Sunday 18 September 2011

Bayes' theorem - examples

The Cancer Test Problem

Remember Bayes' theorem:


P(A|B) = P(B|A) * P(A)/P(B)


The following problem is a very famous case of how to use the theorem.

We have a cancer-detecting test which gives which gives a positive result for 90% of people who do have the cancer, but also gives a positive result for 10% of people who don’t actually have the cancer. A patient comes in and gets a positive result. How worried should they be? (In other words, what is the chance that they do actually have cancer?)

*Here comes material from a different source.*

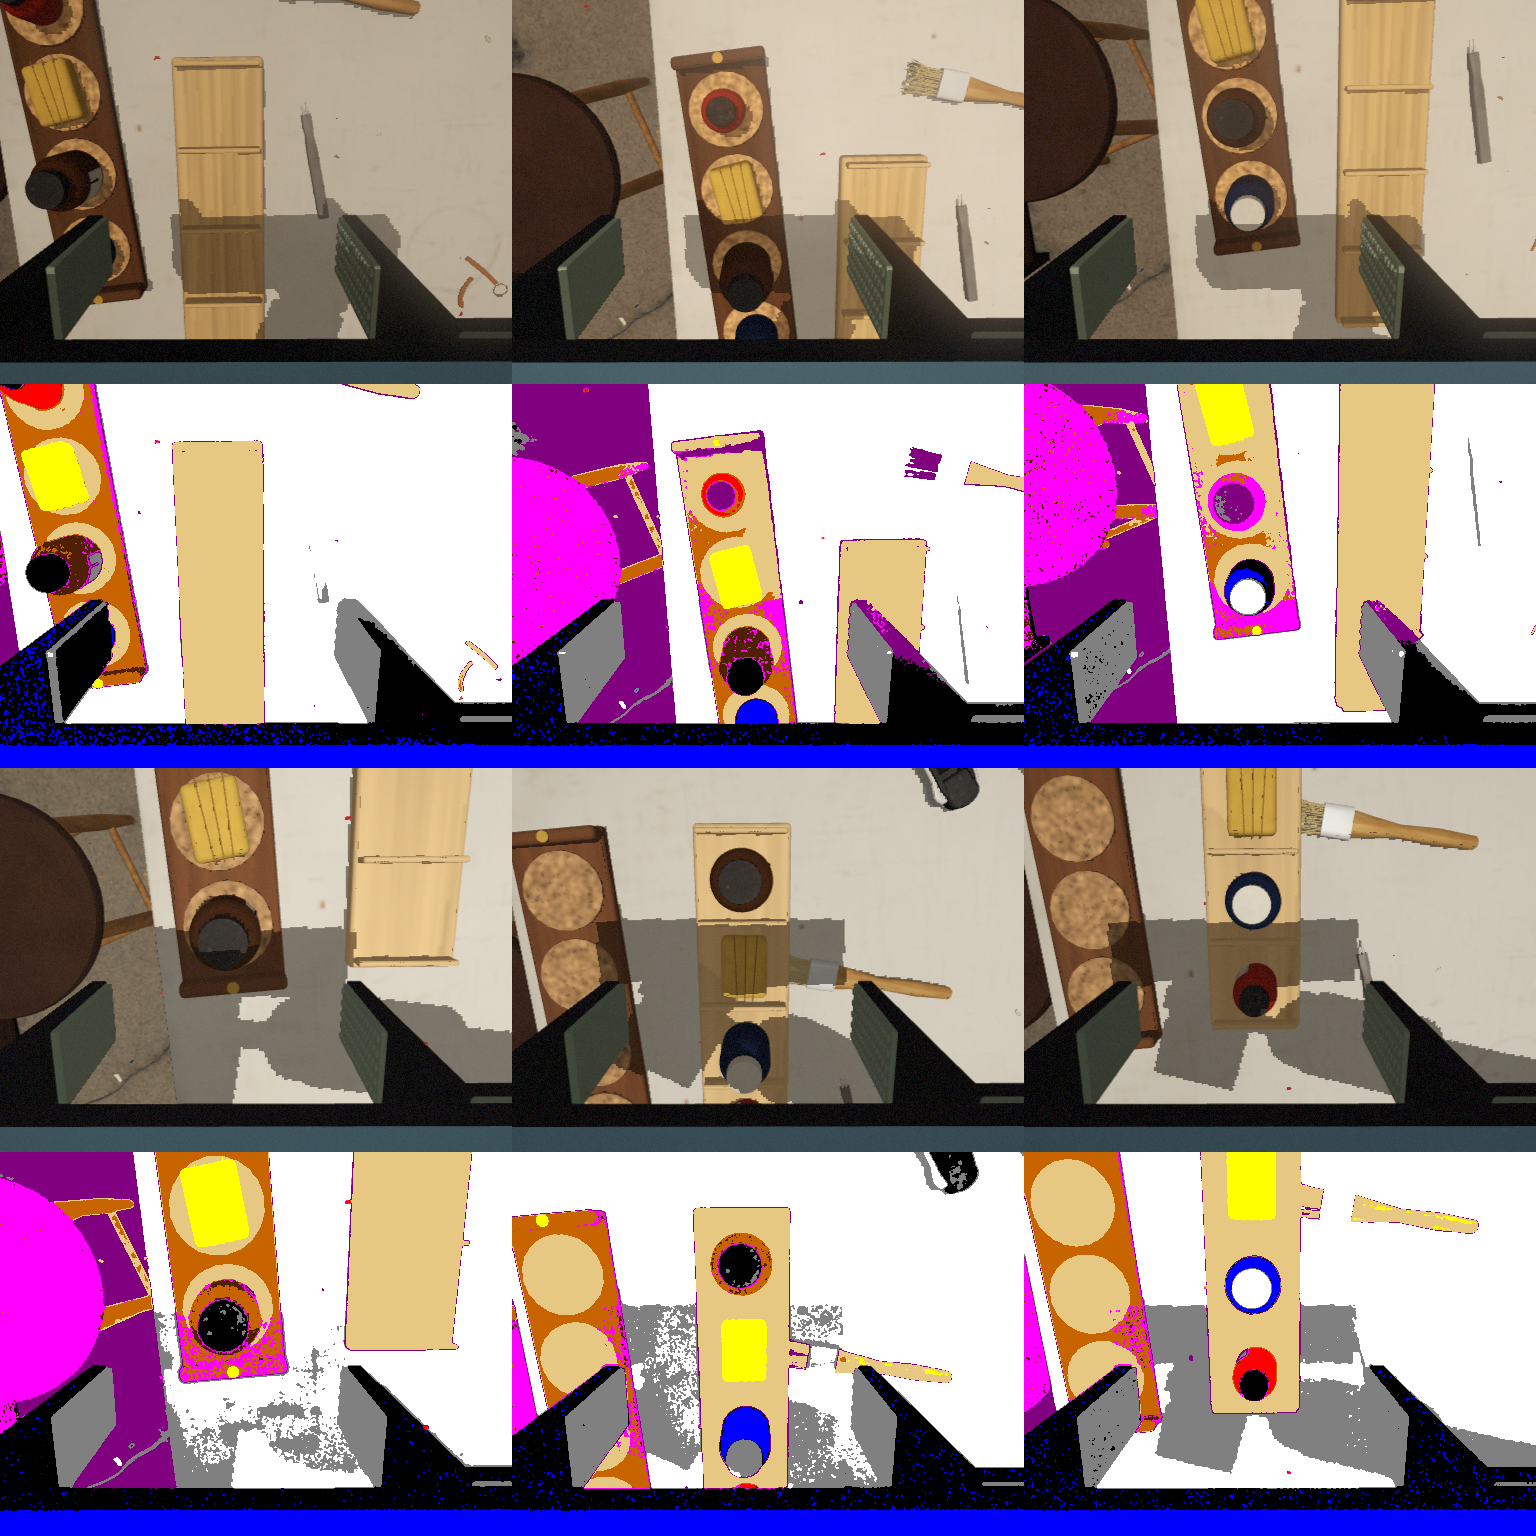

Well in fact, Bayes' theorem tells us that we don’t actually have all the information necessary to answer this question.

Indeed, let’s set:
Event A = person has cancer
Event B = test is positive

We are looking for P(A|B). We know P(B|A) (it’s 90%) and P(B|nonA) (it’s 10%). Knowing P(B|nonA) is actually as much information as knowing P(B), because we can calculate P(B) from this and P(A) using the total probability law – we’ll see this later. So we still need to know P(A).

Suppose the question now is: 2% of people have this cancer. We have a cancer-detecting test which gives which gives a positive result for 90% of people who do have the cancer, but also gives a positive result for 10% of people who don’t actually have the cancer. A patient comes in and gets a positive result. How worried should they be? (In other words, what is the chance that they do actually have cancer?)

A lot of doctors were asked this question. Only 15% of them got it right (this article cites a few studies for this result – it’s also a very interesting and entertaining read). They generally estimated the chance that the person did indeed have the cancer to be very high, close to 90%.

But what is the correct number?

A more intuitive way of thinking about this problem is the following:

Take a pool of 1,000 people.
  
20 of them have cancer
    18 of these will have a positive reading on the test
980 of them do not have cancer.
    98 of these will have a positive reading on the test

So in total, 116 people will have a positive reading on the test, and 18 of these will actually have cancer. So the probability that a person with a positive reading does actually have cancer is 18/116 = 15.5% which is still relatively low. So it would be a far better approach to understand the maths involved in this, and not freak your patient out without good reason.

Let’s now calculate the probability using Bayes theorem – hopefully, we will get the same result.

Our first step is to calculate P(B). We do this using the law of total probability:

P(B) = P(B|A)P(A) + P(B|nonA)P(nonA)
        = 0.9*0.02 + 0.1*0.98
        = 0.116

Now Bayes’theorem: P(A|B) = P(B|A)P(A)/P(B) = 0.9*0.02/0.116 = 15.5% (yes!!)

This example question is detailed in this video, which also presents some other very interesting counterintive statistical issues. The part we’re interested in is at 11 minutes, but the entire thing is worth a watch.


The Prosecutor's Fallacy

Bayes’ theorem often applies when considering the probability that a person is guilty of a crime. Indeed, misunderstanding it leads to what is called the prosecutor’s fallacy – when you interpret the small probability of someone fitting the evidence as a small probability that an accused who does fit the evidence is in fact innocent.

Let’s consider the following case:

In a murder case you have found a sample of the murderer’s DNA, and there is a 0.1% chance of a random someone’s DNA matching this sample. You have found a man whose DNA does match.

Then the correct interpretation is NOT there is 0.1% chance that this man is not the murderer, ie there is 99.9% chance that he is the murderer.

Bayes’ theorem tells us that in order to calculate this last probability – the probability that the man is guilty, given that he matches the DNA, one also needs to take into account the probability of a random person being a murderer, which is extremely low, say it is 0.01%.

Let’s use the following notation:

Event A = The man is guilty
Event B = The man’s DNA matches the one found

Then we have
P(B) = 0.1%
P(A) = 0.01%

The probability we are interested in is P(A|B): the probability that the man is guilty, given that his DNA matches the killer’s.

Bayes’ theorem gives us that P(A|B) = P(B|A)*P(A)/P(B)

Now P(B|A) is the probability that the man’s DNA would match the killer’s, if he is indeed the killer. Which should be pretty close to 1, if your DNA testing is any good! P(A) and P(B) are given above, so in the end:

P(A|B) = 10%

Most definitely not a cause for putting someone in prison!

Obviously, in actual cases, this is not the only thing to take into account. If the man’s DNA matches the killer, and he also matches a description of the killer, and has no alibi, and some shoes were found in his house covered in blood, the odds would change somewhat.